Jessica waves at him as he heads toward the elevator and then she turns and lets herself into her apartment. She takes the shopping into the kitchen and starts to unload it. She pulls open her fridge and is ready for that smell to hit her, the stale smell that always hits her when she opens her refrigerator. But it’s clean and white and shiny and smells of spray. All her sad, half-empty jars of pasta sauce and mayonnaise have been polished and lined up neatly in the door shelves. The arrangement of ancient vegetables swimming in brown juices in the crisper has been removed, and the drawers shined and polished. There’s even a gallon of fresh milk and a four-pack of green apples.

“Malcolm,” she says under her breath, affectionately. “You bad, bad boy.”

She makes herself a decaf coffee and sits with it at her desk, her laptop open in front of her. She takes a bite out of the protein ball and immediately spits it across the desk.

“Urgh.”

She sorts through her travel backpack to find the card for the female police officer in the UK and calls the number.
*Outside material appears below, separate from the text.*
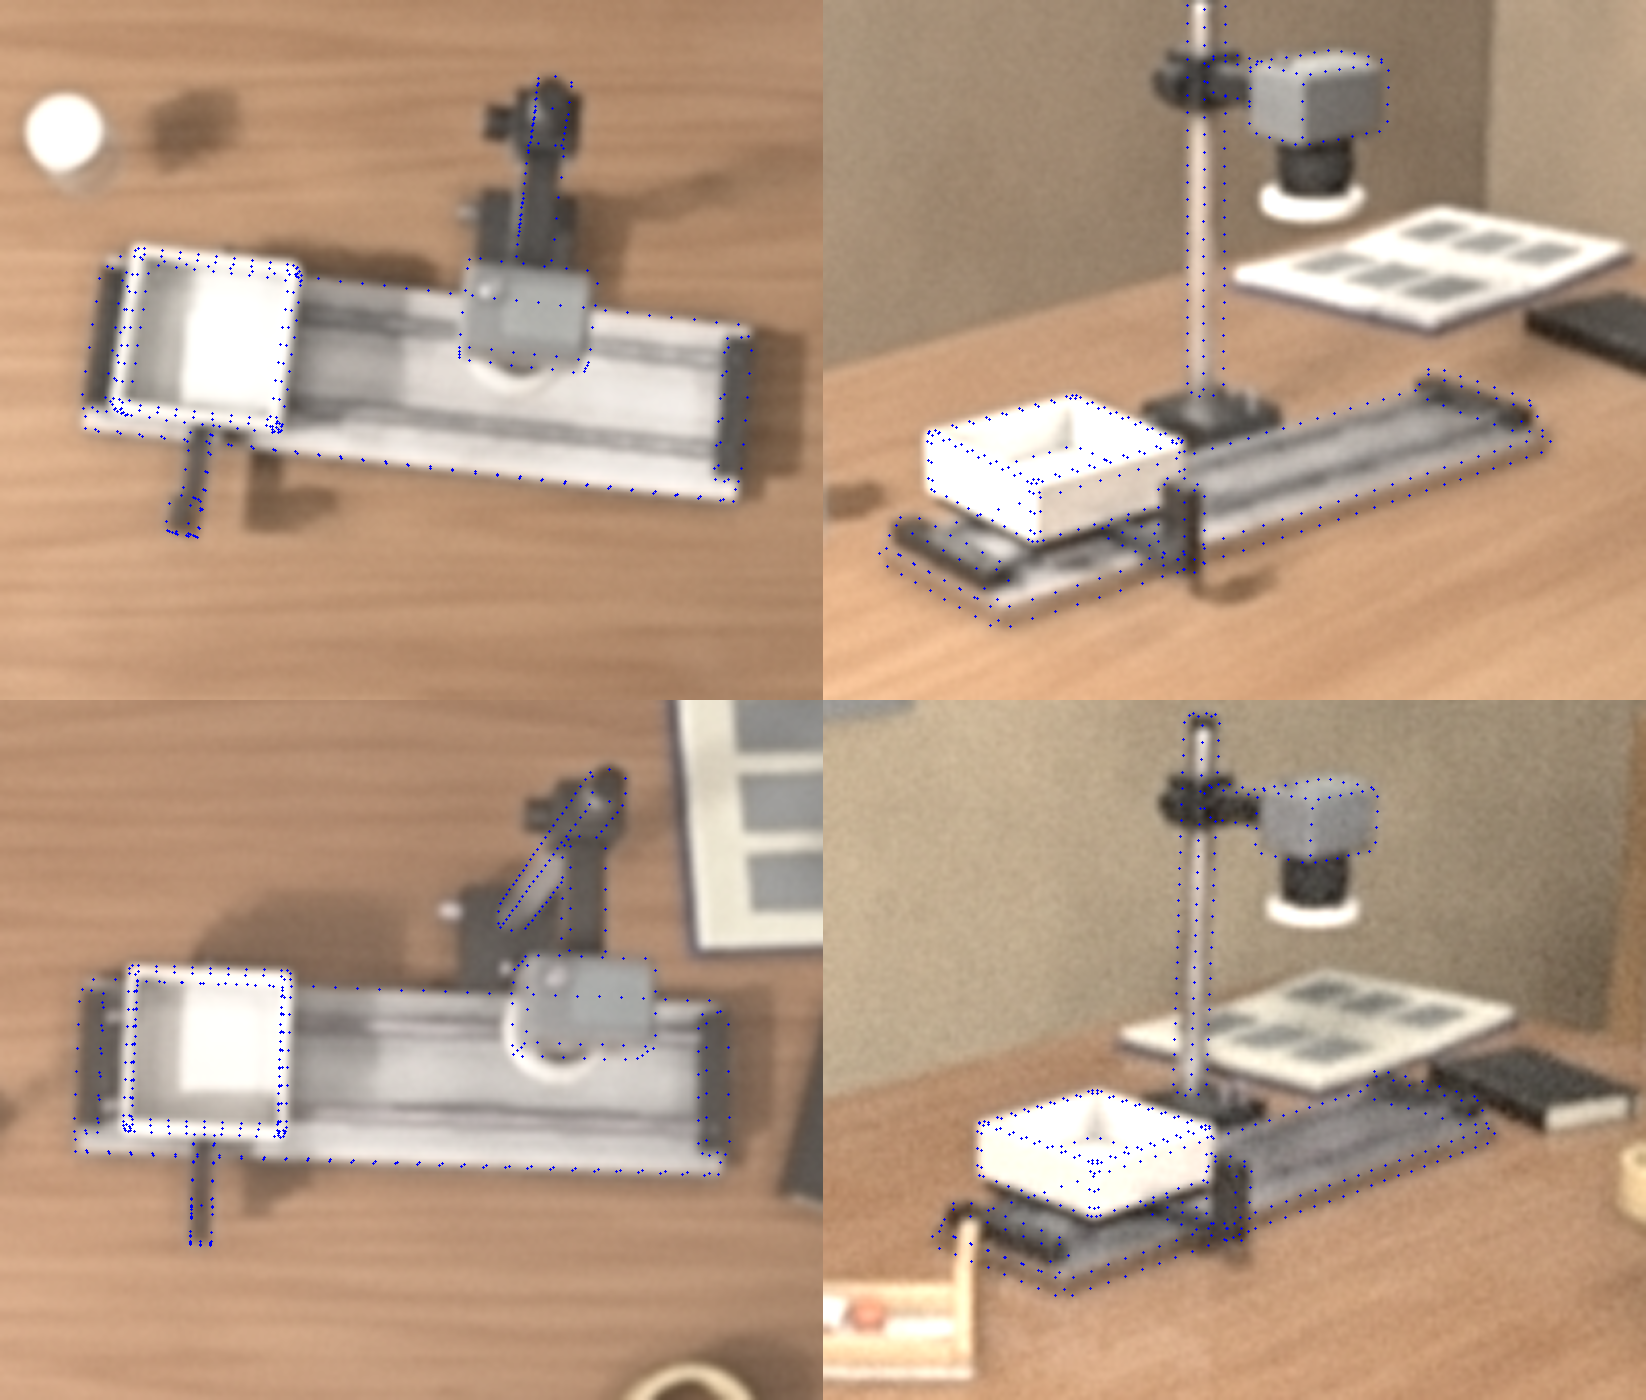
It goes to voicemail, and Jessica sighs. “Hey,” she says after the tone. “Jessica Jones. Have you checked Debra Phipps’s ID? Sounds like the woman you have in custody might not actually be the same woman who lives there under that name. Apparently the real Debra Phipps is quite elderly. Give me a call when you get a minute.”

For the next hour she reads everything she can find on the internet about the Grace Partridge case, about Debra Phipps, about John Warshaw, trying to find the connection. She pins notes to her corkboard as she goes, and printouts of all the attachments from Malcolm’s messages: the photo of the twins’ reflectionless eyeballs, the shots from inside their bedrooms, the inside of the Upside Down bar and its Wiki page, articles about the Harlem Vampire, pictures of the plaque in the church in Barton Wallop, the photo of the sketch in Fox Randall’s Essex bedroom, a screenshot of the Google Earth image of Debra Phipps’s farmhouse, the news article about the Truscott House disappearances, and the news of Grace’s discovery.

She steps back from the corkboard and stares. And stares. And stares.

What? she thinks. What is this?

She finds herself wishing that Malcolm was here; she needs someone to bounce off, because none of this makes the least bit of sense. Her last message to him is still unopened, and she sighs.

She looks again at the photo of the plaque in the tiny church and then at the flyer pinned in Lark’s bedroom and at Fox’s sketch, the three iterations of the child with the outstretched arms, and she thinks of Madame Web’s words last night and she thinks, It’s there, in Barton Wallop. The truth, it’s in that image. It’s in that village. It has to be. But where?

Four Years Ago

Lincoln, UK

They can see the cathedral spire from the attic bedroom of their tiny apartment in the ancient city of Lincoln. The bells chime on the hour and each time they sound, it sends a rumble of awe and pleasure through Polly. The sound of cathedral bells aligns with her imaginings of what an adult life might look like, what it might sound like. Their flat is small, but it has character and high ceilings and beams and plush carpets and a cute kitchen with metro tiles. But most importantly, it is not a caravan.